A stop for coffee in the Main Street Cafe indicates that fantasy was not exhausted on the buildings. The menu still offers such sandwiches as "Amy's All American" (peanut butter with optional jelly), "Billy's Road to Recovery" (cold turkey), and a green salad called "Rosalynn's Remedy." Except for the silent caricatures on souvenirs and the now touching postcard photographs of a younger, happier Jimmy and an unharried Billy, that might well be all I'd have seen or heard of the Carters, unless I'd asked.

That's the first surprise, how the subject of Jimmy has vanished like dew. It is literally true that in four days of engaging random citizens and family relations in casual conversation, I never heard the President mentioned until I brought him up. The silence didn't seem a result of gloom, and certainly not of shame or humiliation.
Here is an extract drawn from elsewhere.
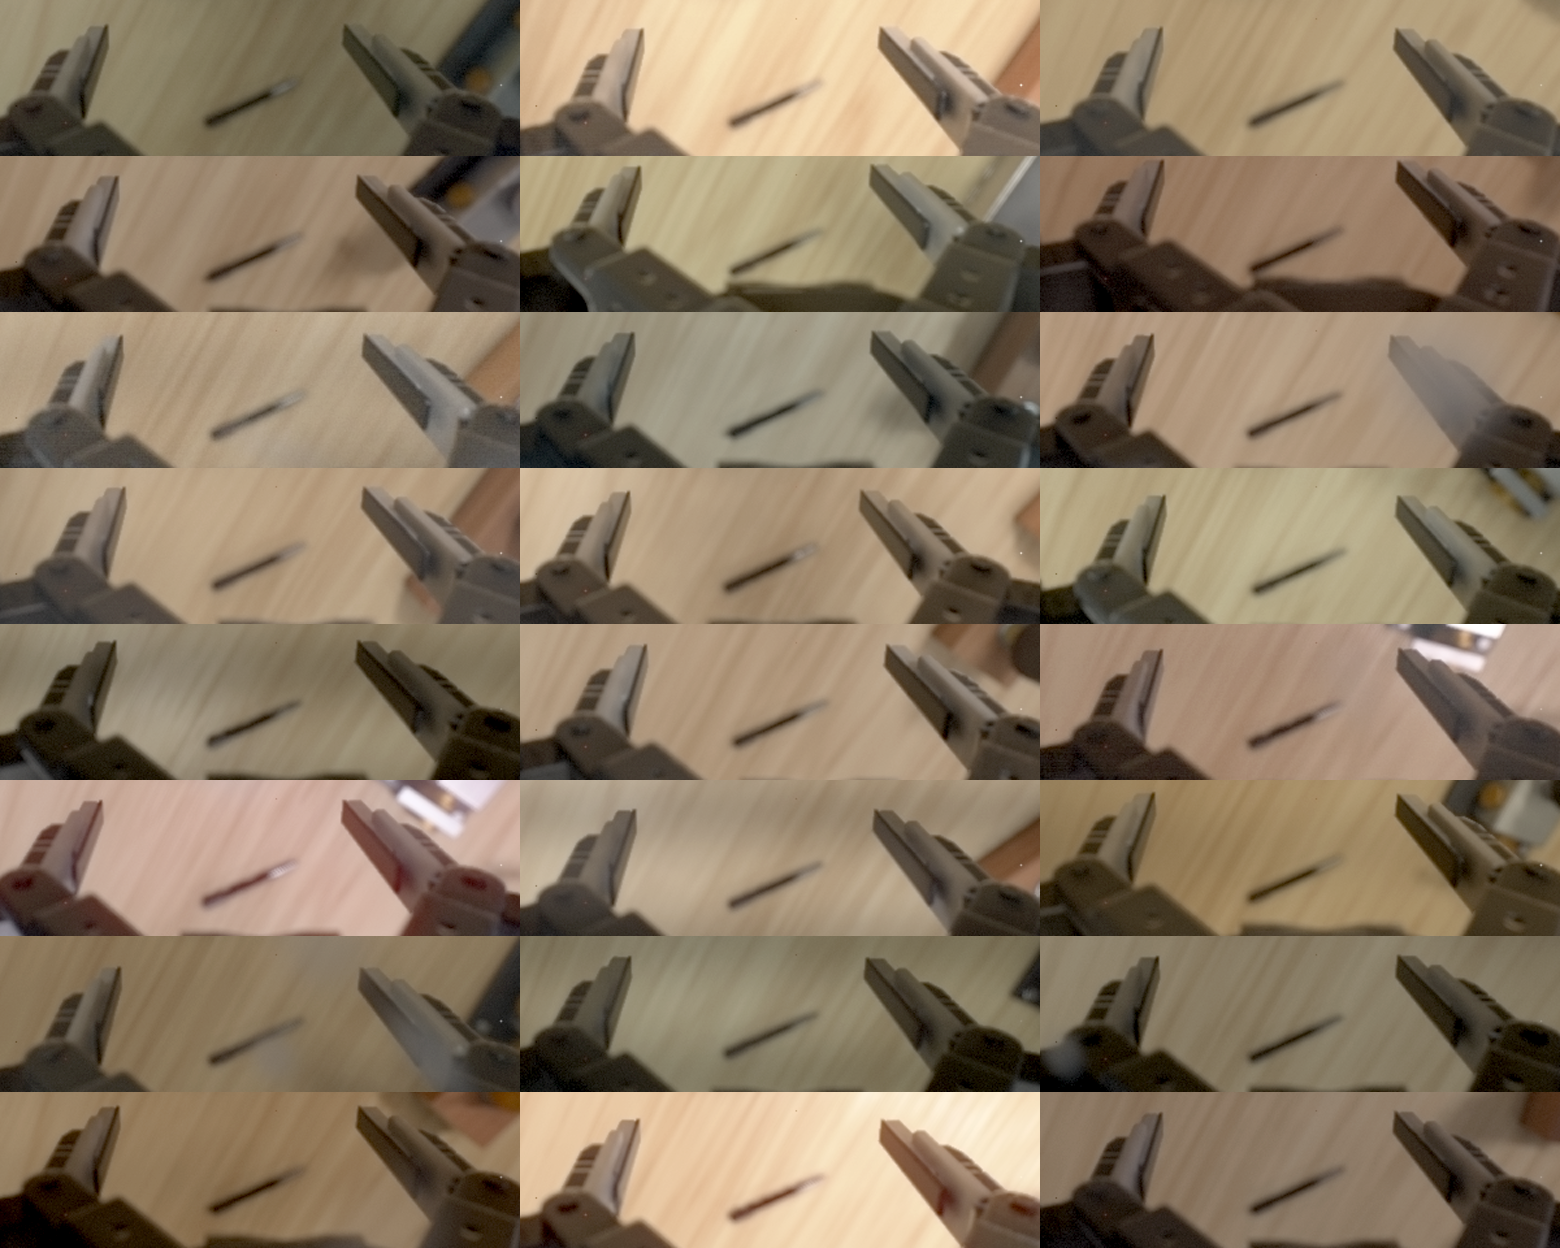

Billy's breakfast hangout, the Best Western Inn of Americus, did list crow on the menu of Nov. 5; but that's only consistent with the air of amused and stoic relief that greeted all my inquiries.

Any close observer has seen from the start that Jimmy Carter was from Plains but not of it. His qualities, especially his pride and hunger, propelled him away; and no doubt he .realized long ago that no overachiever is ever thanked at home. Not while he's achieving. Of the registered voters in his home district, 505 voted for Carter, 174 voted for Reagan, Clark or Anderson, and 282 didn't bother to vote at all.

But ask about him and the answer will almost always take the circuitous form of speculation about his future relation to Plains. Will he or won't he live here? Will the Carter Library be here or in Atlanta? Rosalynn, they tell me, has said in a recent interview that they'll keep a place in Atlanta but will mostly be here where Jimmy will be writing; and that Amy will go to public school in the county. It's frequently mentioned that the abandoned Plains high school might make a good site for the presidential library (one look at the tired old building indicates its inadequacy, however nice the thought). Speculations resolve into two camps. The most enthusiastic are from businessmen, who hope for Jimmy's return as a new charge on the tourist magnet (even in the Reagan rout, more than 35 million potential visitors did vote for Jimmy, including a good number of oldtimers who can stop off on their way to winter in Florida).